Gabriel François Venel (23 August 1723, Tourbes – 29 October 1775, Pézenas) was a French chemist, physician and a contributor to the Encyclopédie, (673 items; articles on chemistry, pharmacy, physiology and medicine).

==Biography and Works==

He is the son of Étienne Venel, physician and Anne Hiché, and was born in Tourbes in 1723. In 1742 he obtained his doctorate in medicine from the University of Montpellier. He also attended the public courses in chemistry given by Rouelle in Paris, which confirmed his main interest in chemistry. Venel later on talked very highly of his professor, including in his famous article Chymie written for the Encyclopédie.

As inspecteur général des eaux minérales, with Pierre Bayen (1725–1798), he was tasked in 1753 to provide analysis of French mineral waters. In 1768 he became a member of the Société royale des sciences de Montpellier.
In 1759 he obtained the chair of materia medica at the University of Montpellier. In parallel, he also gave a course in chemistry outside of the University, in which he taught about the vegetal, mineral and animal chemistry. The practical demonstrations were performed by Jacques Montet.

While often interpreted as an early chemist and Enlightenment thinker, Venel may have been influenced by Alchemy and Iatrochemistry. In his entry on chemistry in the Encyclopédie, he explicitly calls for a "New Paracelsus" to further develop the field.

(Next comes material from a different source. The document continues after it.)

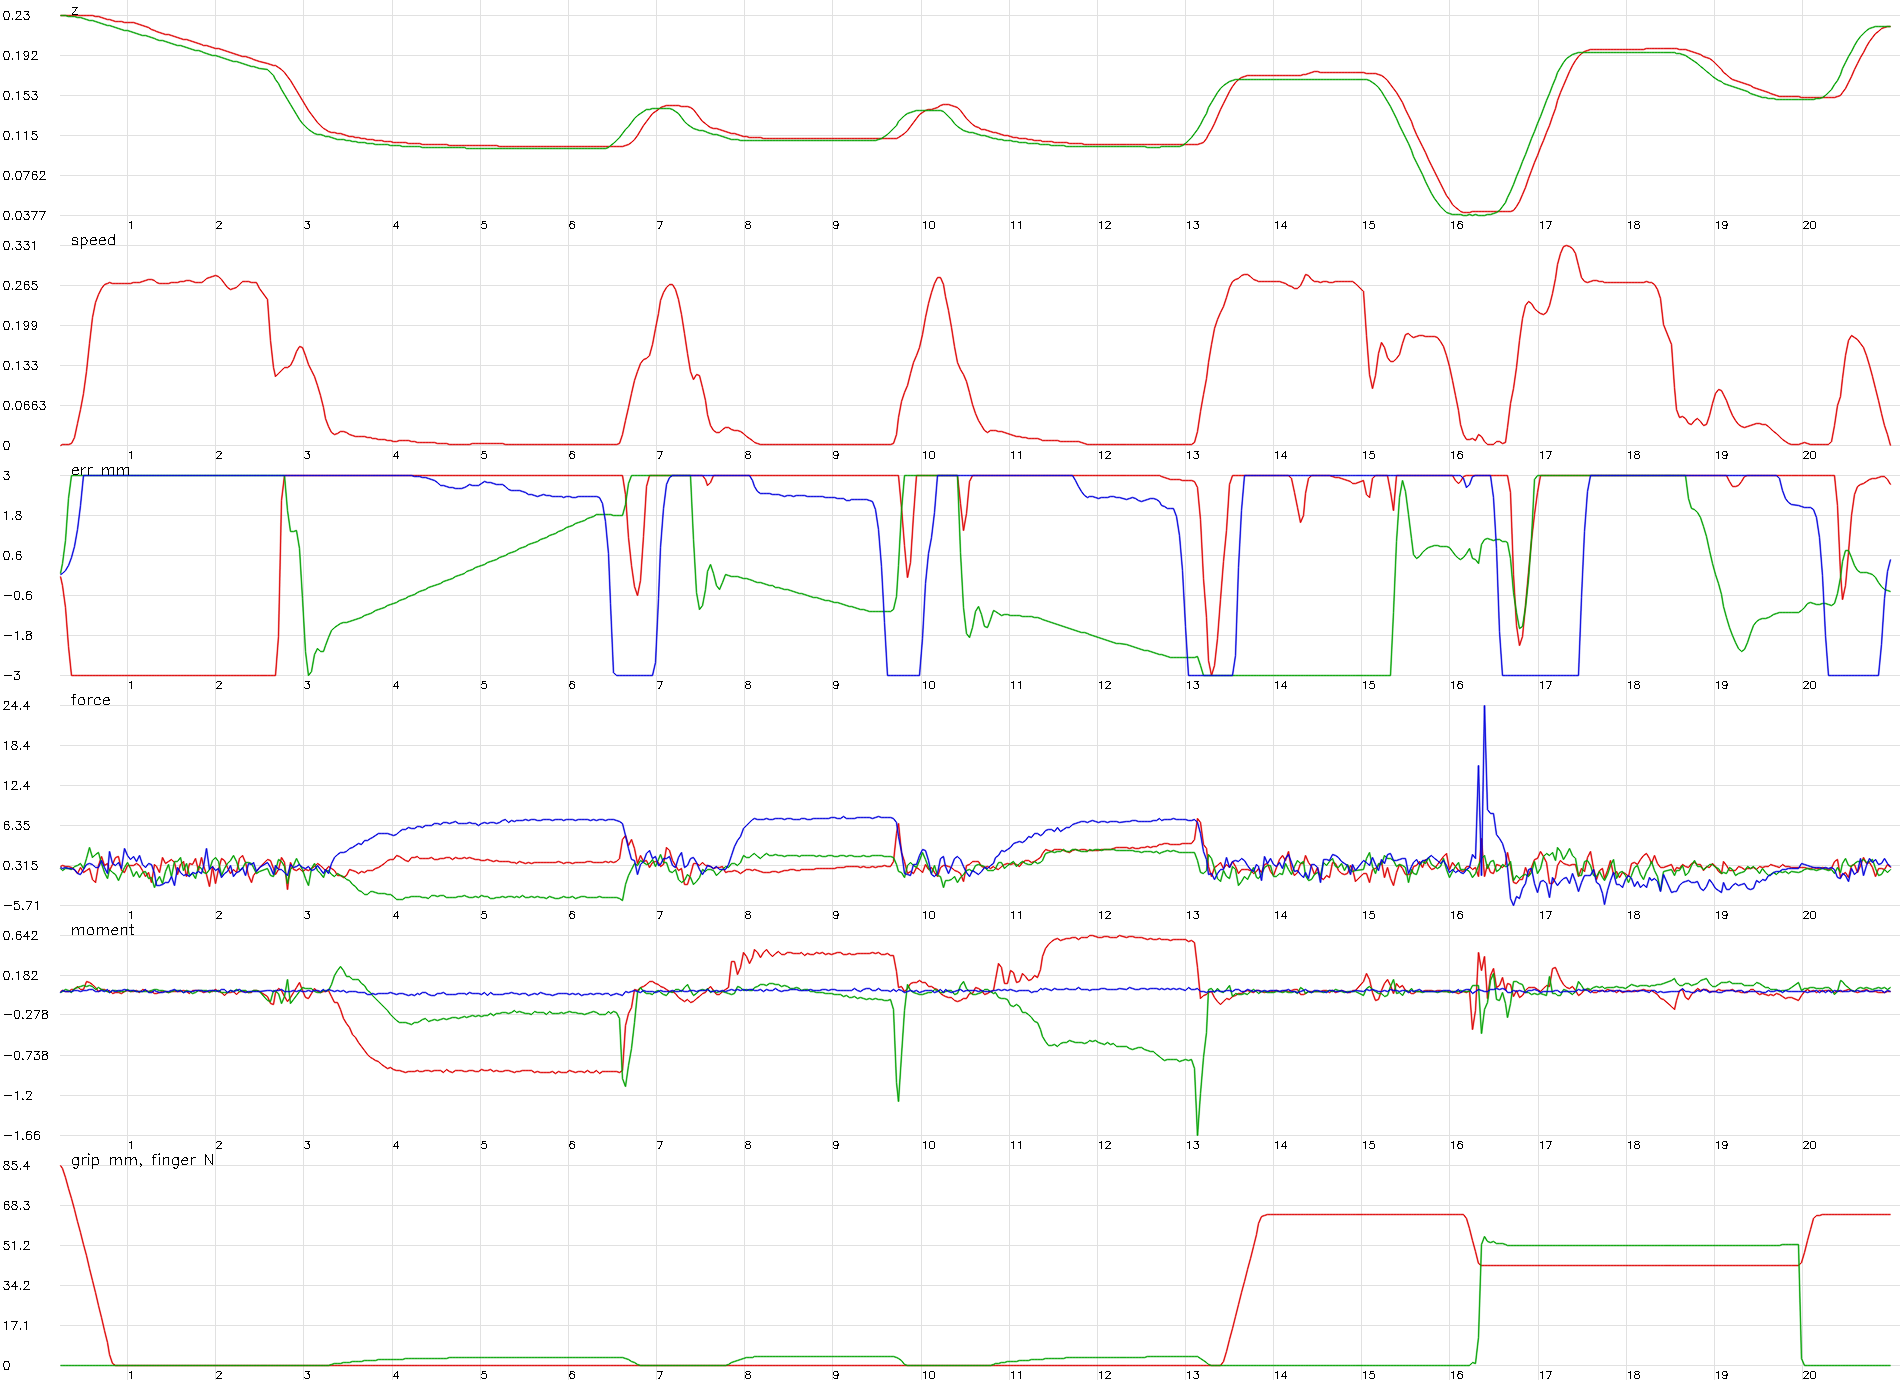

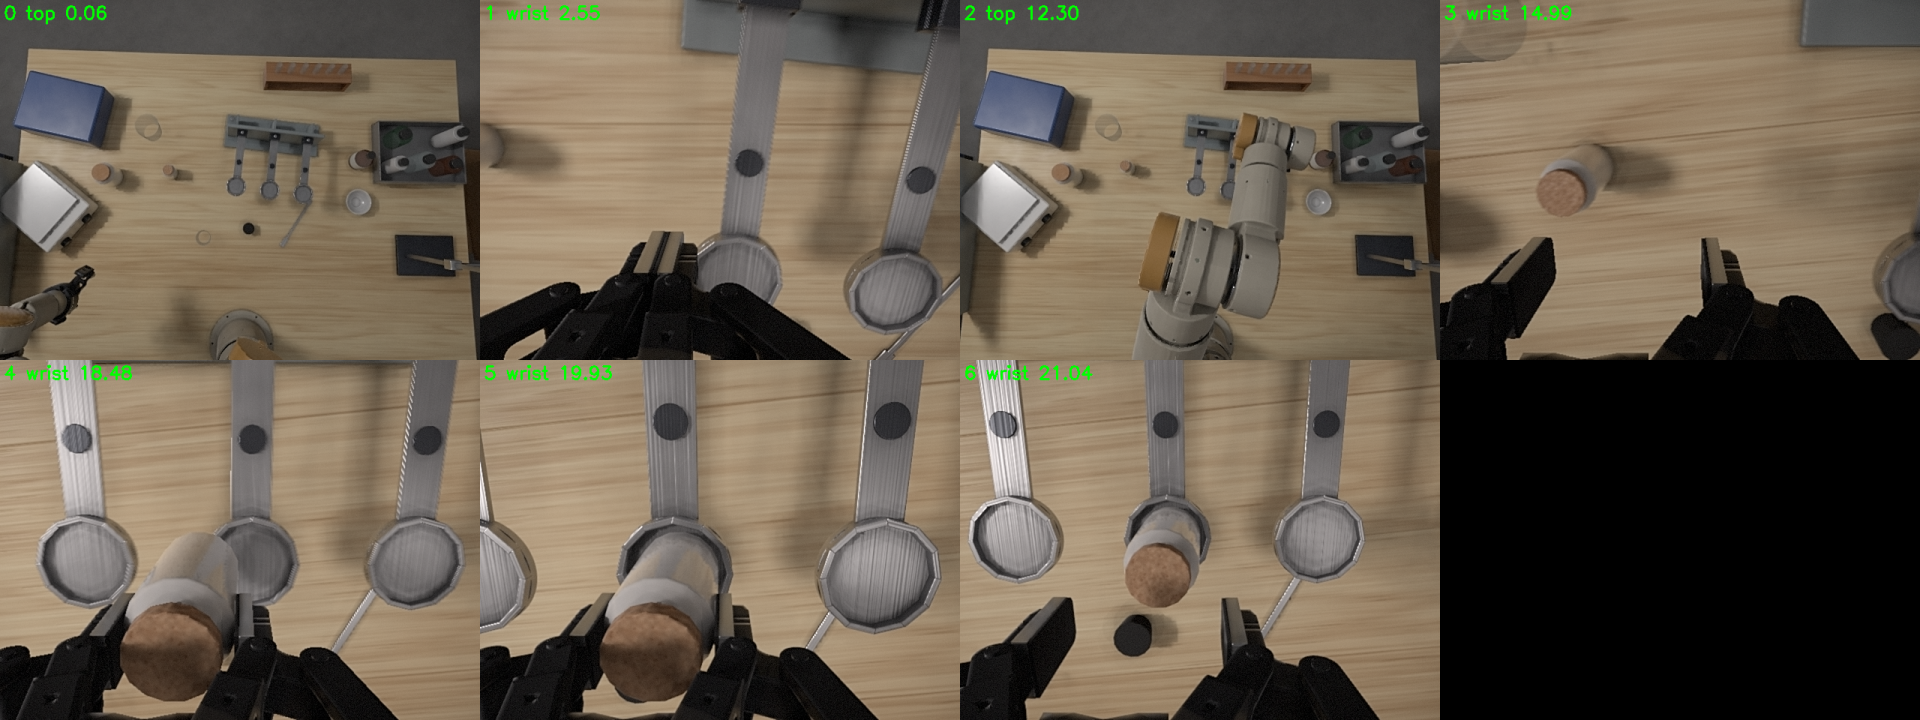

His work on mineral waters was interrupted in 1756 due to the cost of the Seven Years' War, but funds were gathered again in 1773, and Venel thus resumed his work and travels to analyse waters. His manuscript remained however unfinished. He died due to illness in 1775.

== Selected works ==
- Mémoire sur l'analyse des eaux de selters ou de seltz, 1755.
- Essai sur l'analyse des végétaux, 1755.
- Analyses chimiques des nouvelles eaux nimérales, vitrioliques, ferrugineuses, decouvertes à Passy dans la maison de Madame de Calsabigi, 1757.
- "Quaestiones chemicae duodecim ab illustrissimis viris ... propositae ... : pro Regiâ Cathedrâ vacante in Universitate Medicinae Monspeliensi", 1759.
- Instructions sur l'usage de la houille, 1775.
- Précis de matiere médicale, 1787.
- Books about Gabriel François Venel:
- Gabriel-François Venel (1723-1775): sa place dans la chimie française du XVIIIe siècle, by Christine Lecornu Lehman, Université de Paris X: Nanterre, 2000 (1404 pages).